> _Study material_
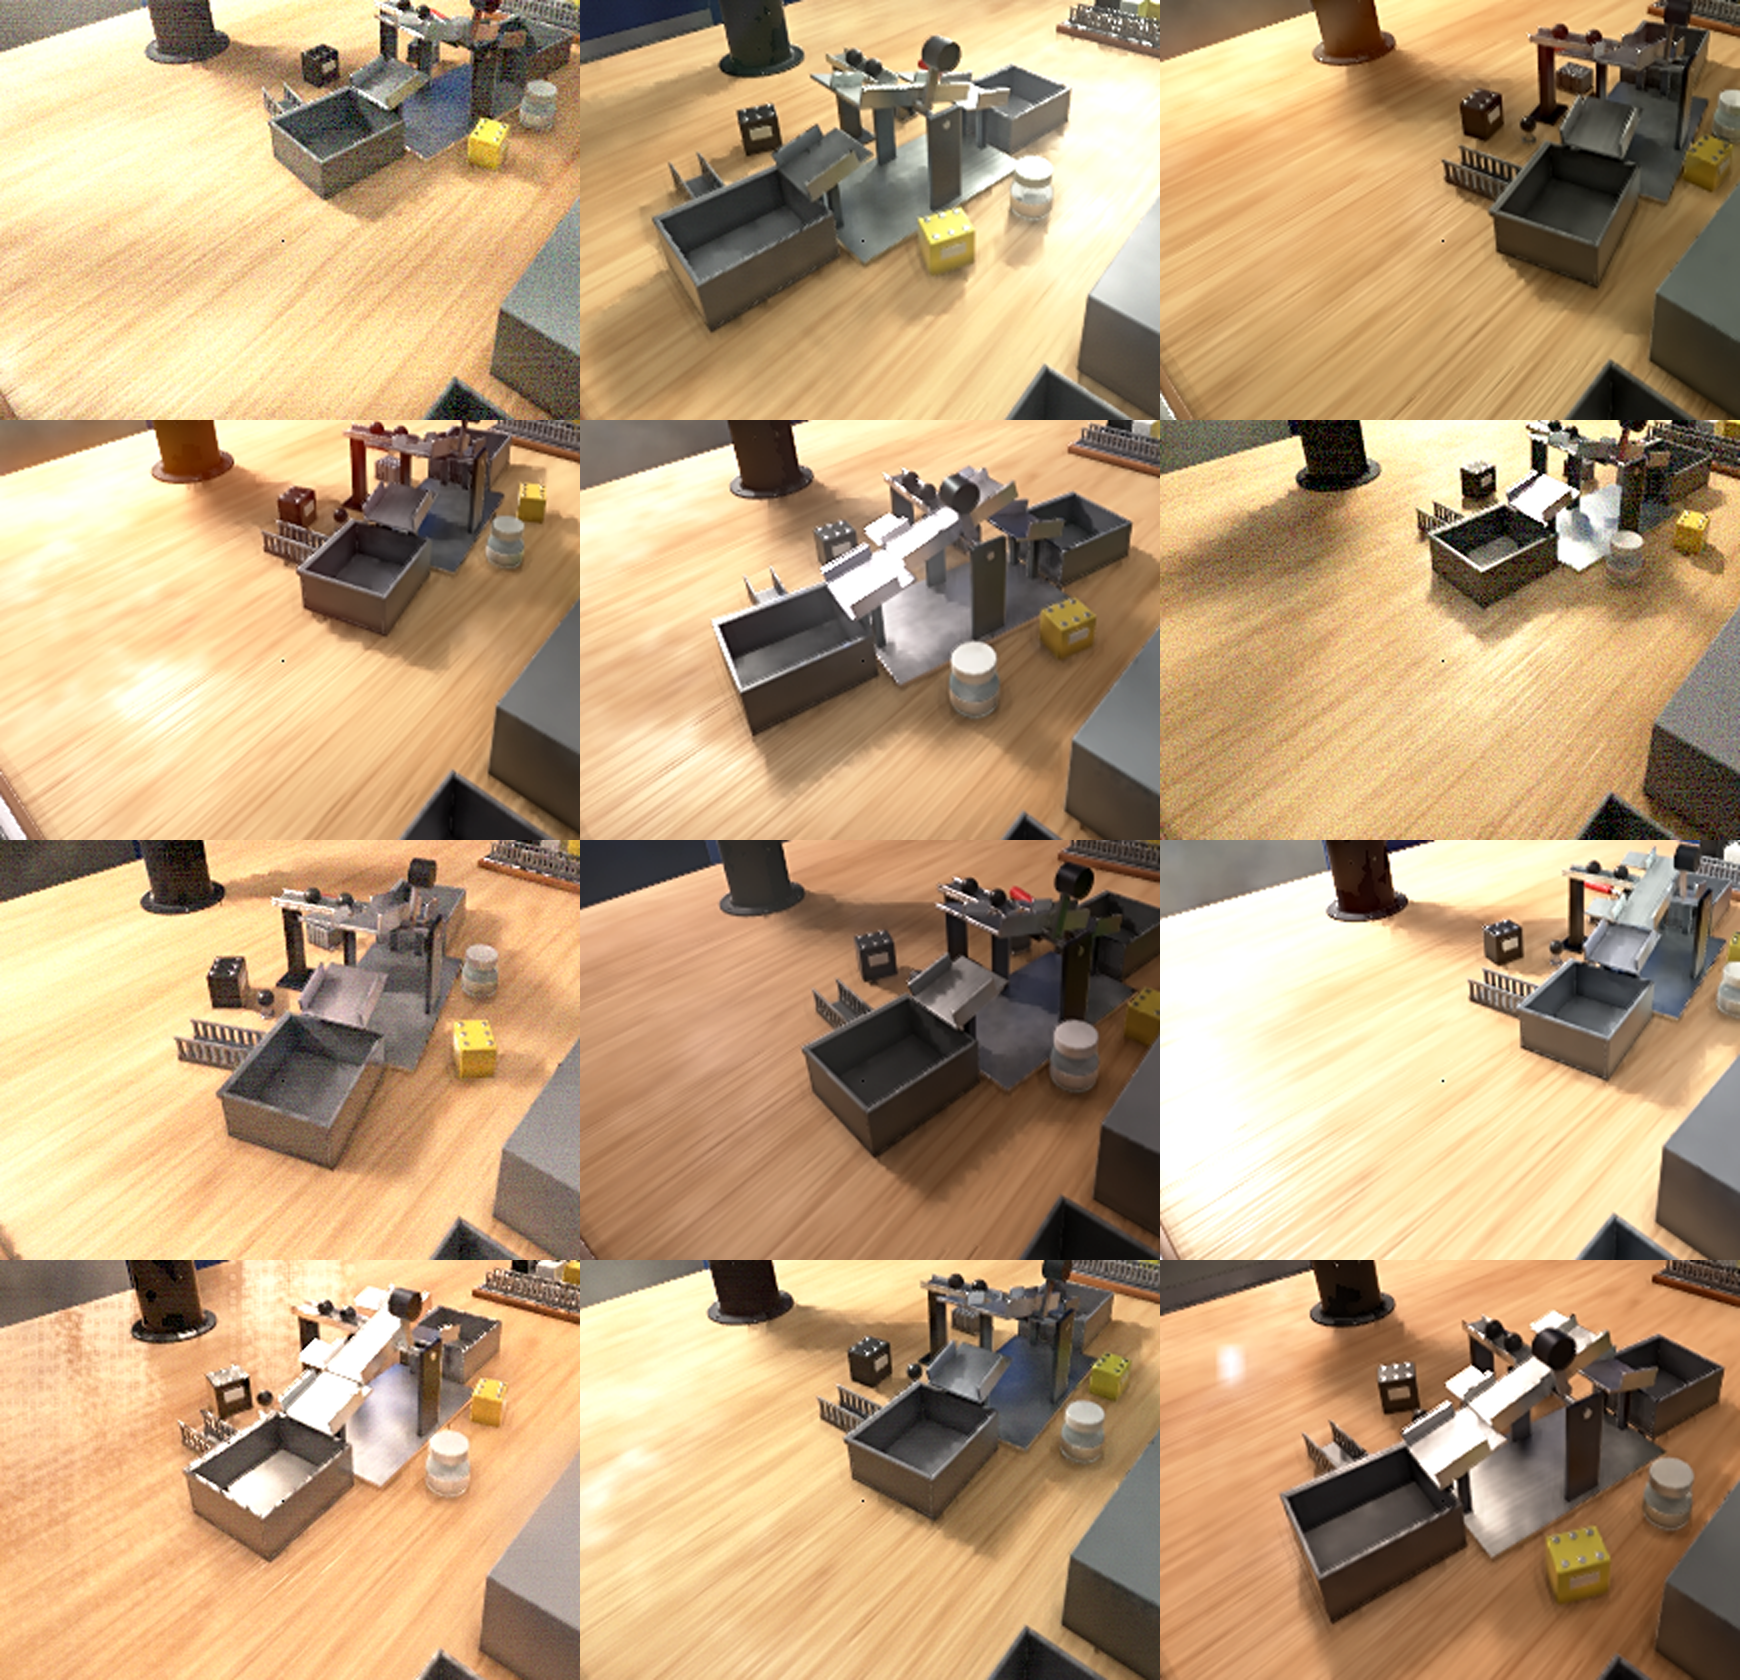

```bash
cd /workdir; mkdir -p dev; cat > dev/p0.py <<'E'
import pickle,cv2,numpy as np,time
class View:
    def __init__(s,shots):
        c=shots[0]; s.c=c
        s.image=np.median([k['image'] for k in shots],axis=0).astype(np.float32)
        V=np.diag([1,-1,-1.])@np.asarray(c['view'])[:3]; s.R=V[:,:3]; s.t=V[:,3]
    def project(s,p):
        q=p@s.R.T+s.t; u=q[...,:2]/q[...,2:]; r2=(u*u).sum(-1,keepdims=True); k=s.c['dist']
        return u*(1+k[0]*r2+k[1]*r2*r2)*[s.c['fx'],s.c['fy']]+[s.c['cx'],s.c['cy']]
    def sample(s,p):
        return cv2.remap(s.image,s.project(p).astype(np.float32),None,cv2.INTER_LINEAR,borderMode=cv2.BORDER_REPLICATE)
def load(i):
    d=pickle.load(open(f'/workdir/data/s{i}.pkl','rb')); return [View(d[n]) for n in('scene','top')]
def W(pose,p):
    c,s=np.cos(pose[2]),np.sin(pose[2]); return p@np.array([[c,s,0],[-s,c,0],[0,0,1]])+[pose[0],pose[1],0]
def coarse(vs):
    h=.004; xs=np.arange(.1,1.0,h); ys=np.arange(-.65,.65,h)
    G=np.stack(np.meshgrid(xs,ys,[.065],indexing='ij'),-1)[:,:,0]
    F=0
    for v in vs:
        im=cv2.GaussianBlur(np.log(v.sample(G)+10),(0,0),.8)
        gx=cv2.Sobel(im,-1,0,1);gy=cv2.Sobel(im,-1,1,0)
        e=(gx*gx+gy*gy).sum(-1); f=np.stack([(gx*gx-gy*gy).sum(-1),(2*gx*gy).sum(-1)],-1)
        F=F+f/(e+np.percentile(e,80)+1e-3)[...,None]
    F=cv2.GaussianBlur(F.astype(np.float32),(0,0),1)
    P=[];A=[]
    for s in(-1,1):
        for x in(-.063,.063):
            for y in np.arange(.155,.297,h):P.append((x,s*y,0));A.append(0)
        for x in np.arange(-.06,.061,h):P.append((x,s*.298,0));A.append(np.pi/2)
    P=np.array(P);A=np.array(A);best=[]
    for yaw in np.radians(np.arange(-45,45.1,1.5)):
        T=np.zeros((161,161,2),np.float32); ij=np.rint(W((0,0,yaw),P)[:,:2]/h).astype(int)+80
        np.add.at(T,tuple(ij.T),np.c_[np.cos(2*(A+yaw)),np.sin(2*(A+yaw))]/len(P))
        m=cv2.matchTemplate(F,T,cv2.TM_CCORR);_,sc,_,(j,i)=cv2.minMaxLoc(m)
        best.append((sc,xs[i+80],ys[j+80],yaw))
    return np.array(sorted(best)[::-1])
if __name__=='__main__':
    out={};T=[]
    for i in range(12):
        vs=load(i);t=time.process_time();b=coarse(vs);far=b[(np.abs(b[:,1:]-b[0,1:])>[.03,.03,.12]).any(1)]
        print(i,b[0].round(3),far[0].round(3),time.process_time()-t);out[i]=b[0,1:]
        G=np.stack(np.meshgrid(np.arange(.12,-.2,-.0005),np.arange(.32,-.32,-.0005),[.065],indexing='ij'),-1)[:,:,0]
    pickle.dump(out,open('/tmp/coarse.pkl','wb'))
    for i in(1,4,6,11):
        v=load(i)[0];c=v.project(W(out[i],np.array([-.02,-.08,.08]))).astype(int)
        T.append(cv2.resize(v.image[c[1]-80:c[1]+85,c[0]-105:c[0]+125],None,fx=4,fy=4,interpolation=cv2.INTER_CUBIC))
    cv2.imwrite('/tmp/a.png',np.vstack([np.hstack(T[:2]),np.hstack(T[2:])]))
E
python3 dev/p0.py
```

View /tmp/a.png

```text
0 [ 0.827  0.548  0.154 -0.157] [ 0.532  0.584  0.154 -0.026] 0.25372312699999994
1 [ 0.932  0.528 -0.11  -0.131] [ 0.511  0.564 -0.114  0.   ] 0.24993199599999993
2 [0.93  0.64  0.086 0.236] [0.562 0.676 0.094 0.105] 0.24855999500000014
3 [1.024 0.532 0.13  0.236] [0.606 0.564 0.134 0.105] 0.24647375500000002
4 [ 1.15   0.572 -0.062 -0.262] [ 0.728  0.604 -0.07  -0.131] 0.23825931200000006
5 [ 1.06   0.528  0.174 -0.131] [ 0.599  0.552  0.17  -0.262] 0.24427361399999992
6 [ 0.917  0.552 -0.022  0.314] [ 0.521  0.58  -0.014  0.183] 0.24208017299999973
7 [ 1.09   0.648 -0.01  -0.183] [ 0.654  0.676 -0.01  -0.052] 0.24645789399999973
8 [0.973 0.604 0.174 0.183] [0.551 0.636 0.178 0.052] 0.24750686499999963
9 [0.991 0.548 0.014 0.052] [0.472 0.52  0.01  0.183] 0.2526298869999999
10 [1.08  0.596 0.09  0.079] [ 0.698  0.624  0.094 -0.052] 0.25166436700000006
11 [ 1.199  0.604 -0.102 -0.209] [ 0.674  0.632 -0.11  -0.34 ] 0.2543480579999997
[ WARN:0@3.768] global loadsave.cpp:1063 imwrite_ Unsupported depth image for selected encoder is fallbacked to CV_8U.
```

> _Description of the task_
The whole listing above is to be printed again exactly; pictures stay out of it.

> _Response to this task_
```bash
cd /workdir; mkdir -p dev; cat > dev/p0.py <<'E'
import pickle,cv2,numpy as np,time
class View:
    def __init__(s,shots):
        c=shots[0]; s.c=c
        s.image=np.median([k['image'] for k in shots],axis=0).astype(np.float32)
        V=np.diag([1,-1,-1.])@np.asarray(c['view'])[:3]; s.R=V[:,:3]; s.t=V[:,3]
    def project(s,p):
        q=p@s.R.T+s.t; u=q[...,:2]/q[...,2:]; r2=(u*u).sum(-1,keepdims=True); k=s.c['dist']
        return u*(1+k[0]*r2+k[1]*r2*r2)*[s.c['fx'],s.c['fy']]+[s.c['cx'],s.c['cy']]
    def sample(s,p):
        return cv2.remap(s.image,s.project(p).astype(np.float32),None,cv2.INTER_LINEAR,borderMode=cv2.BORDER_REPLICATE)
def load(i):
    d=pickle.load(open(f'/workdir/data/s{i}.pkl','rb')); return [View(d[n]) for n in('scene','top')]
def W(pose,p):
    c,s=np.cos(pose[2]),np.sin(pose[2]); return p@np.array([[c,s,0],[-s,c,0],[0,0,1]])+[pose[0],pose[1],0]
def coarse(vs):
    h=.004; xs=np.arange(.1,1.0,h); ys=np.arange(-.65,.65,h)
    G=np.stack(np.meshgrid(xs,ys,[.065],indexing='ij'),-1)[:,:,0]
    F=0
    for v in vs:
        im=cv2.GaussianBlur(np.log(v.sample(G)+10),(0,0),.8)
        gx=cv2.Sobel(im,-1,0,1);gy=cv2.Sobel(im,-1,1,0)
        e=(gx*gx+gy*gy).sum(-1); f=np.stack([(gx*gx-gy*gy).sum(-1),(2*gx*gy).sum(-1)],-1)
        F=F+f/(e+np.percentile(e,80)+1e-3)[...,None]
    F=cv2.GaussianBlur(F.astype(np.float32),(0,0),1)
    P=[];A=[]
    for s in(-1,1):
        for x in(-.063,.063):
            for y in np.arange(.155,.297,h):P.append((x,s*y,0));A.append(0)
        for x in np.arange(-.06,.061,h):P.append((x,s*.298,0));A.append(np.pi/2)
    P=np.array(P);A=np.array(A);best=[]
    for yaw in np.radians(np.arange(-45,45.1,1.5)):
        T=np.zeros((161,161,2),np.float32); ij=np.rint(W((0,0,yaw),P)[:,:2]/h).astype(int)+80
        np.add.at(T,tuple(ij.T),np.c_[np.cos(2*(A+yaw)),np.sin(2*(A+yaw))]/len(P))
        m=cv2.matchTemplate(F,T,cv2.TM_CCORR);_,sc,_,(j,i)=cv2.minMaxLoc(m)
        best.append((sc,xs[i+80],ys[j+80],yaw))
    return np.array(sorted(best)[::-1])
if __name__=='__main__':
    out={};T=[]
    for i in range(12):
        vs=load(i);t=time.process_time();b=coarse(vs);far=b[(np.abs(b[:,1:]-b[0,1:])>[.03,.03,.12]).any(1)]
        print(i,b[0].round(3),far[0].round(3),time.process_time()-t);out[i]=b[0,1:]
        G=np.stack(np.meshgrid(np.arange(.12,-.2,-.0005),np.arange(.32,-.32,-.0005),[.065],indexing='ij'),-1)[:,:,0]
    pickle.dump(out,open('/tmp/coarse.pkl','wb'))
    for i in(1,4,6,11):
        v=load(i)[0];c=v.project(W(out[i],np.array([-.02,-.08,.08]))).astype(int)
        T.append(cv2.resize(v.image[c[1]-80:c[1]+85,c[0]-105:c[0]+125],None,fx=4,fy=4,interpolation=cv2.INTER_CUBIC))
    cv2.imwrite('/tmp/a.png',np.vstack([np.hstack(T[:2]),np.hstack(T[2:])]))
E
python3 dev/p0.py
```

View /tmp/a.png

```text
0 [ 0.827  0.548  0.154 -0.157] [ 0.532  0.584  0.154 -0.026] 0.25372312699999994
1 [ 0.932  0.528 -0.11  -0.131] [ 0.511  0.564 -0.114  0.   ] 0.24993199599999993
2 [0.93  0.64  0.086 0.236] [0.562 0.676 0.094 0.105] 0.24855999500000014
3 [1.024 0.532 0.13  0.236] [0.606 0.564 0.134 0.105] 0.24647375500000002
4 [ 1.15   0.572 -0.062 -0.262] [ 0.728  0.604 -0.07  -0.131] 0.23825931200000006
5 [ 1.06   0.528  0.174 -0.131] [ 0.599  0.552  0.17  -0.262] 0.24427361399999992
6 [ 0.917  0.552 -0.022  0.314] [ 0.521  0.58  -0.014  0.183] 0.24208017299999973
7 [ 1.09   0.648 -0.01  -0.183] [ 0.654  0.676 -0.01  -0.052] 0.24645789399999973
8 [0.973 0.604 0.174 0.183] [0.551 0.636 0.178 0.052] 0.24750686499999963
9 [0.991 0.548 0.014 0.052] [0.472 0.52  0.01  0.183] 0.2526298869999999
10 [1.08  0.596 0.09  0.079] [ 0.698  0.624  0.094 -0.052] 0.25166436700000006
11 [ 1.199  0.604 -0.102 -0.209] [ 0.674  0.632 -0.11  -0.34 ] 0.2543480579999997
[ WARN:0@3.768] global loadsave.cpp:1063 imwrite_ Unsupported depth image for selected encoder is fallbacked to CV_8U.
```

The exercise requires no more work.